Adaptation to chilling: photosynthetic characteristics of the cultivated tomato and a high altitude wild species

Abstract

When tomato plants of the high‐altitude species Lycopersicon hirsutum and of the cultivated Lycopersicon esculentum were grown at 24/18°C (day/night), the effects of temperature, photon flux density, and intercellular CO₂ concentration up to about 600 μl l⁻¹ on net CO₂ uptake were similar in the two species. Acclimation of these plants at 12/6°C (day/night) resulted, after 4 d or longer, in a similar downward shift of about 5°C in the optimum temperature for CO₂ uptake. However, in comparison with the cultivated species, the high‐altitude plants achieved a higher rate of CO₂ uptake at saturating concentrations of intercellular CO₂, maintained a higher level of saturating‐light CO₂ uptake rate at 10°C after exposure to chilling stress (10°C and photon flux density of 400 μmol m⁻²s⁻¹ d and 5°C night) for 7–18 d, and displayed a better capacity for rapid recovery after prolonged stress.

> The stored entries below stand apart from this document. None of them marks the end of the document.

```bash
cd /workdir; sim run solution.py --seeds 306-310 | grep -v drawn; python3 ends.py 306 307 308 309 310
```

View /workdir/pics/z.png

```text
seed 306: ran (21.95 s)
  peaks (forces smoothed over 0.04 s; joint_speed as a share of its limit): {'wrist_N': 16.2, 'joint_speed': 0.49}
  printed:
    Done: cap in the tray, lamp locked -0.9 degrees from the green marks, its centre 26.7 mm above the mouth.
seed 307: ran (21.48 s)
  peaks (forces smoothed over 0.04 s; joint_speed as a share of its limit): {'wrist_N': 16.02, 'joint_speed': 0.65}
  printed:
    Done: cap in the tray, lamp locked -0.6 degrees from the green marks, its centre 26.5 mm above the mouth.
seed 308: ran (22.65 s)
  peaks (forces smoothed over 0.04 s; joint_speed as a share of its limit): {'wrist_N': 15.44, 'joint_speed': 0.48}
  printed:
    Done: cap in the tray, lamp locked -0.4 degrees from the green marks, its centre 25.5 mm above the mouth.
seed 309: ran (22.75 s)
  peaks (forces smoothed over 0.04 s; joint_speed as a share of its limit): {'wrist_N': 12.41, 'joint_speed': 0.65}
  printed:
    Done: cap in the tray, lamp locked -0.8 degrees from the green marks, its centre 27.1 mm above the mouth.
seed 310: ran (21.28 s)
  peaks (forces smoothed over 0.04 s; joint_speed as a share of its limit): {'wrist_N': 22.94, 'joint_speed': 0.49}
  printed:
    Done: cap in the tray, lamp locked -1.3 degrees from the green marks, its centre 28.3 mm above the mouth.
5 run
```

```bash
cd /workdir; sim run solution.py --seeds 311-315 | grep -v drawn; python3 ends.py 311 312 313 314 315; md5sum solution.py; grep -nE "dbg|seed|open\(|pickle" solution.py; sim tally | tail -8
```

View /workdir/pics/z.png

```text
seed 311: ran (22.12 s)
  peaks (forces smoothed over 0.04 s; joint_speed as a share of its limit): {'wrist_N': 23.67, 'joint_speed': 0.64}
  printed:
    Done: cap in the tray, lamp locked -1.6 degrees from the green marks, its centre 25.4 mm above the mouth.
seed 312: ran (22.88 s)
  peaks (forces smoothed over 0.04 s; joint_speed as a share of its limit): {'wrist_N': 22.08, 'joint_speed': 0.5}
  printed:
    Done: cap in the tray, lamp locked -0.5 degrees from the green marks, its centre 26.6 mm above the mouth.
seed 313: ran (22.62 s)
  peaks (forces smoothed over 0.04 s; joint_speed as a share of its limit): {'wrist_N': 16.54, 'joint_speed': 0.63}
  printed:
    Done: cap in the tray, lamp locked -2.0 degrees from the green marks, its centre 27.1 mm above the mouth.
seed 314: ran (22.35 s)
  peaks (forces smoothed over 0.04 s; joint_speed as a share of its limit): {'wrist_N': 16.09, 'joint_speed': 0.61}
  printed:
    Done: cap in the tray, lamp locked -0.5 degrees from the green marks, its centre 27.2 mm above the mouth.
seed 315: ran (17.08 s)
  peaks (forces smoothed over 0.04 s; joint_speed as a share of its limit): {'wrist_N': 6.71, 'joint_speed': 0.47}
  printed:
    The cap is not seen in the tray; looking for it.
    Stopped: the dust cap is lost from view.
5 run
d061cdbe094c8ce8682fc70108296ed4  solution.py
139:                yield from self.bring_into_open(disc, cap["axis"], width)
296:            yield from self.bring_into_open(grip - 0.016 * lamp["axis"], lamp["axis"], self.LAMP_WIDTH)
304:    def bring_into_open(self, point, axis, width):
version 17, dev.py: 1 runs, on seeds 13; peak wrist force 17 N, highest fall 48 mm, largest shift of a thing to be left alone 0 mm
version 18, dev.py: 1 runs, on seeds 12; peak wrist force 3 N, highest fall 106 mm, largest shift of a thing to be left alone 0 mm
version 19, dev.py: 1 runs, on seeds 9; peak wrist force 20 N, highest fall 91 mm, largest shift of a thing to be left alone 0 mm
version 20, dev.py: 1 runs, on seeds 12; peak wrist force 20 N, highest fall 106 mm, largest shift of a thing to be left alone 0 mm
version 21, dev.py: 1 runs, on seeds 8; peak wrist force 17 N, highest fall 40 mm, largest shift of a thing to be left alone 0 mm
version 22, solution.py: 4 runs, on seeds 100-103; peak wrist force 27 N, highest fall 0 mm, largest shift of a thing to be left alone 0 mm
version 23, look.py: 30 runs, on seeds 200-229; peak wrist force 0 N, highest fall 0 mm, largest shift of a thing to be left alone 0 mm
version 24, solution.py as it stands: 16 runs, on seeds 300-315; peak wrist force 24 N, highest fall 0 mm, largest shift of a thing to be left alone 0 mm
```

The greater capacity for CO₂ uptake observed in the high‐altitude species during and after exposure to chilling stress was also reflected in its higher growth rate under those conditions compared with plants of L. esculentum. These advantages of the high‐altitude species may partly explain its ability to survive and complete its life cycle under the environmental conditions prevailing in its natural habitat.